Q&A: The Scope of Deriving One Law from Another
The Scope of Deriving One Law from Another
Question
The passage in Menachot beginning on 7b discusses which Jewish laws can be derived from which other laws. The question there is whether from a certain law regarding blood—that it is not consecrated in part, meaning that if one received in the vessel less blood than the amount required for the sprinklings, the blood is not consecrated—one may also derive that in the case of a meal-offering that requires a certain measure, the required measure may not be brought in parts. For example, the High Priest’s griddle-cake offering is one tenth of an ephah, half of which is offered in the morning and half in the afternoon. Can one bring half a tenth for the morning offering and half a tenth for the afternoon offering, or must one bring the meal-offering whole and only afterward divide it in half? The Talmud discusses whether one may derive from blood that just as blood is not consecrated in halves, so too a meal-offering is not consecrated in halves, and the discussion is framed around whether one may derive one matter from another; that is the continuation of the whole passage there.
From what I have seen, this seems to be a unique passage in the Talmud that discusses whether one may derive one matter from another. Elsewhere in the Talmud, as far as I know, one derives one topic from another with almost no hesitation. For example, Mishnah Menachot, chapter 12, mishnah 5:
“One may vow wine, but one may not vow oil”—these are the words of Rabbi Akiva. Rabbi Tarfon says: “One may vow oil.” Rabbi Tarfon said: “What do we find with regard to wine? It comes both as an obligatory offering and as a voluntary offering; so too oil comes both as an obligatory offering and as a voluntary offering.”

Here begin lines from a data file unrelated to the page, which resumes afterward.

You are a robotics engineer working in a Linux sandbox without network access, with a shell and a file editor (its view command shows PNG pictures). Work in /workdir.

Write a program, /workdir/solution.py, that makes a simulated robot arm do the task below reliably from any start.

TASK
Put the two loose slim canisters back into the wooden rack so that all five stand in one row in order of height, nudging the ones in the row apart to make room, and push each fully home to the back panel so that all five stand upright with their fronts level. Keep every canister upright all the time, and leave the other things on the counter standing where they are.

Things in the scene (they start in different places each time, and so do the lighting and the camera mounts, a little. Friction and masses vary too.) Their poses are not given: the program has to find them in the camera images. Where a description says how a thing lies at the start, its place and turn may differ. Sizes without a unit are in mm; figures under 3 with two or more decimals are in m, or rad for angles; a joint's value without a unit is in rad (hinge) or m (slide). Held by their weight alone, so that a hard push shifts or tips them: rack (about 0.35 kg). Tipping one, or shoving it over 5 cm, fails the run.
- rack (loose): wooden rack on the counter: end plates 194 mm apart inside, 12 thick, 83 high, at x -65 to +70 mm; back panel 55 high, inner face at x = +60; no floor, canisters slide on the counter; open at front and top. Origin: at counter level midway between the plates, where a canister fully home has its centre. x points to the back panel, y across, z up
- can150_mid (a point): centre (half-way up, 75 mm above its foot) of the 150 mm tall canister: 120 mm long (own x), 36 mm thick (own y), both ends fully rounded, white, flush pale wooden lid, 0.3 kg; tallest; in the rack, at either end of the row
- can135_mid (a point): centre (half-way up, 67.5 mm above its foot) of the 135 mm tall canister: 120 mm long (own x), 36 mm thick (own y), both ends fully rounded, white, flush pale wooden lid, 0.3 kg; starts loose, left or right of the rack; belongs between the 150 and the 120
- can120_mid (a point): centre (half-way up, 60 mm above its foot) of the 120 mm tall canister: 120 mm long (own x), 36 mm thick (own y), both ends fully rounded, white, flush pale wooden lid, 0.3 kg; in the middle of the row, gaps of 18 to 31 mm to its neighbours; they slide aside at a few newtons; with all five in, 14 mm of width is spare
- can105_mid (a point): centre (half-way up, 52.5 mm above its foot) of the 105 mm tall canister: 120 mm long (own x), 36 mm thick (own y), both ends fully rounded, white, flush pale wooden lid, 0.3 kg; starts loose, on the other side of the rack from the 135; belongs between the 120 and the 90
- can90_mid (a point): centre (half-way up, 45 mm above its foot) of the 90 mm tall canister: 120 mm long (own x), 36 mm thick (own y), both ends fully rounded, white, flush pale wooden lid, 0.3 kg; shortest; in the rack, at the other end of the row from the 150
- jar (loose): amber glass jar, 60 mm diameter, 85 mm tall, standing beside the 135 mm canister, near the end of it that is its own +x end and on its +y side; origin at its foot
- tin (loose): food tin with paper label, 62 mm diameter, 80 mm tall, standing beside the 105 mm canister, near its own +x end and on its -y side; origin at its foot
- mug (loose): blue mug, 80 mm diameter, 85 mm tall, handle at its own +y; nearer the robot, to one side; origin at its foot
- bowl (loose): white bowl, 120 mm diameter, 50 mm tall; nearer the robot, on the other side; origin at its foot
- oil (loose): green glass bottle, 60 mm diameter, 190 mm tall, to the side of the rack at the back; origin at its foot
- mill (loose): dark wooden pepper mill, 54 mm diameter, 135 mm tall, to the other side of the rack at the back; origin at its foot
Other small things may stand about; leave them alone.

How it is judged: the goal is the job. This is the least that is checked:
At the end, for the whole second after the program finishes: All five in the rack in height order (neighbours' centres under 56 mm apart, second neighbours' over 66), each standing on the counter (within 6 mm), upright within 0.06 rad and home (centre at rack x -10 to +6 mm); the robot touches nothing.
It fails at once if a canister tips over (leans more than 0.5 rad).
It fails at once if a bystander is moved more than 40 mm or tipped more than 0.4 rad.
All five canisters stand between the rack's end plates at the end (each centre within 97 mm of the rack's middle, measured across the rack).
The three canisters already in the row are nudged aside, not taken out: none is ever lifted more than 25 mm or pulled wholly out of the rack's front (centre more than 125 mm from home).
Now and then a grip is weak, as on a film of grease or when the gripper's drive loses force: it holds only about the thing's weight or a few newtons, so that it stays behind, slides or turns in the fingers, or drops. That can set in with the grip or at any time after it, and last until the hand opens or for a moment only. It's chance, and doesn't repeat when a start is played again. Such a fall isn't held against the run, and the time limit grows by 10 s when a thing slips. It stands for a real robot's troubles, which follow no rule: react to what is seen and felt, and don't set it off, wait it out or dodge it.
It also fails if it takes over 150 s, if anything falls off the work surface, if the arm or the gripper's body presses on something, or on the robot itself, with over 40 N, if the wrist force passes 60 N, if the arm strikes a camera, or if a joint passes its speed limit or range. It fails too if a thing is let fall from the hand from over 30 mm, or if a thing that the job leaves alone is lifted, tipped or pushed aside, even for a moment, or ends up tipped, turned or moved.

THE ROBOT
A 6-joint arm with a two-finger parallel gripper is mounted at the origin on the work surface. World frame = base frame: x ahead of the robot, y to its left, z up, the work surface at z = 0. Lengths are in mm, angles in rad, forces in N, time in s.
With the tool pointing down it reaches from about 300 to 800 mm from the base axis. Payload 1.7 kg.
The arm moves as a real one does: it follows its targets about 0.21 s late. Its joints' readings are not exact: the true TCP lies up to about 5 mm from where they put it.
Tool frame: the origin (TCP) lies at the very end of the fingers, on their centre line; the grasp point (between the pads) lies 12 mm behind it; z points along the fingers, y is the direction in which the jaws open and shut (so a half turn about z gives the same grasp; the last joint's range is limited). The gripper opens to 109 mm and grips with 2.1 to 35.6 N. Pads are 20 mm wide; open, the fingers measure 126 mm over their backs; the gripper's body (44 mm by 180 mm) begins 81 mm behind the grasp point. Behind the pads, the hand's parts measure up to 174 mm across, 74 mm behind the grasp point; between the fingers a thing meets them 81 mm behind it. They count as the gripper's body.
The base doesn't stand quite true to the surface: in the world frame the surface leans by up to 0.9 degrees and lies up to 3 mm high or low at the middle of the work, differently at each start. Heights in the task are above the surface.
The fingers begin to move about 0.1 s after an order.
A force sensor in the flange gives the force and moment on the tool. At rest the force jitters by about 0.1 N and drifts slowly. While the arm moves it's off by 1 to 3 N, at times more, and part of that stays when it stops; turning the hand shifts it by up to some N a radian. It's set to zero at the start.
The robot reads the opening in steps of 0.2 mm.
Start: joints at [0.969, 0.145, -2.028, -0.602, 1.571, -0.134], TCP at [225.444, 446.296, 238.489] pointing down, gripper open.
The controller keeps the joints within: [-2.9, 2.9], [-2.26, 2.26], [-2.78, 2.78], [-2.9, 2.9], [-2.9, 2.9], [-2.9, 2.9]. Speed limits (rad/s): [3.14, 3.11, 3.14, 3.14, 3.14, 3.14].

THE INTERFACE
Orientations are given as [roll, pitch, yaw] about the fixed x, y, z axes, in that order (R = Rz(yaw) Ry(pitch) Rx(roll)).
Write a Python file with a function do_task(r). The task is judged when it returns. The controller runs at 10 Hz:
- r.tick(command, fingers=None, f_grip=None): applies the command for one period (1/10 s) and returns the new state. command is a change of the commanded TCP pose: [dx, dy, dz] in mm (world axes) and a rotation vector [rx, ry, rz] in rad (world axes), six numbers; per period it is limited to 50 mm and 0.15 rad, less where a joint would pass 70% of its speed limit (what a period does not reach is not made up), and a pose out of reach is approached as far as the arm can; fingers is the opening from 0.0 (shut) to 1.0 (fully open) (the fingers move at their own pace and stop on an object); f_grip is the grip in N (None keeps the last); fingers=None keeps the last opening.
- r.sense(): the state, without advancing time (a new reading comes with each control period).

Or the passage in the Babylonian Talmud, Sotah 16b:
“So that it will be visible on the water.” The Sages taught: There are three things that must be visible: the dust used for the sotah, the ashes of the red heifer, and the saliva of a yevamah.
And the Talmud derives the dust of the sotah from the ashes of the red heifer.
And perhaps also in Bava Kamma 17b:
Rava said: “Anything that in the case of a zav is impure—in damages one pays full damages; anything that in the case of a zav is pure—in damages one pays half damages.” And did Rava come to teach us the law of pebbles kicked up indirectly? No, Rava came to teach us the case of a wagon pulled by oxen.
And it seems that the laws of damages are being derived from the laws of impurity and purity.
And perhaps also connected to this topic is the rule: since something counts as a partition with regard to the Sabbath, it also counts as a partition with regard to a sukkah.
The passage in Menachot seems exceptional—what is the explanation there?
Answer
On the contrary. In that passage they assume that of course one can derive one matter from another; the only question is whether to derive it from blood or from something else. And when they write there that we do not derive from a halakhah, they mean only a law given to Moses at Sinai. We find this in several places: for example, one does not derive an a fortiori argument from such a law, and so on. The interpretive principles were stated regarding verses, not regarding laws given to Moses at Sinai. And with respect to a law given to Moses at Sinai, perhaps one does not even derive by means of logical interpretive principles, because the law is a novelty, and you have only what the novelty itself states.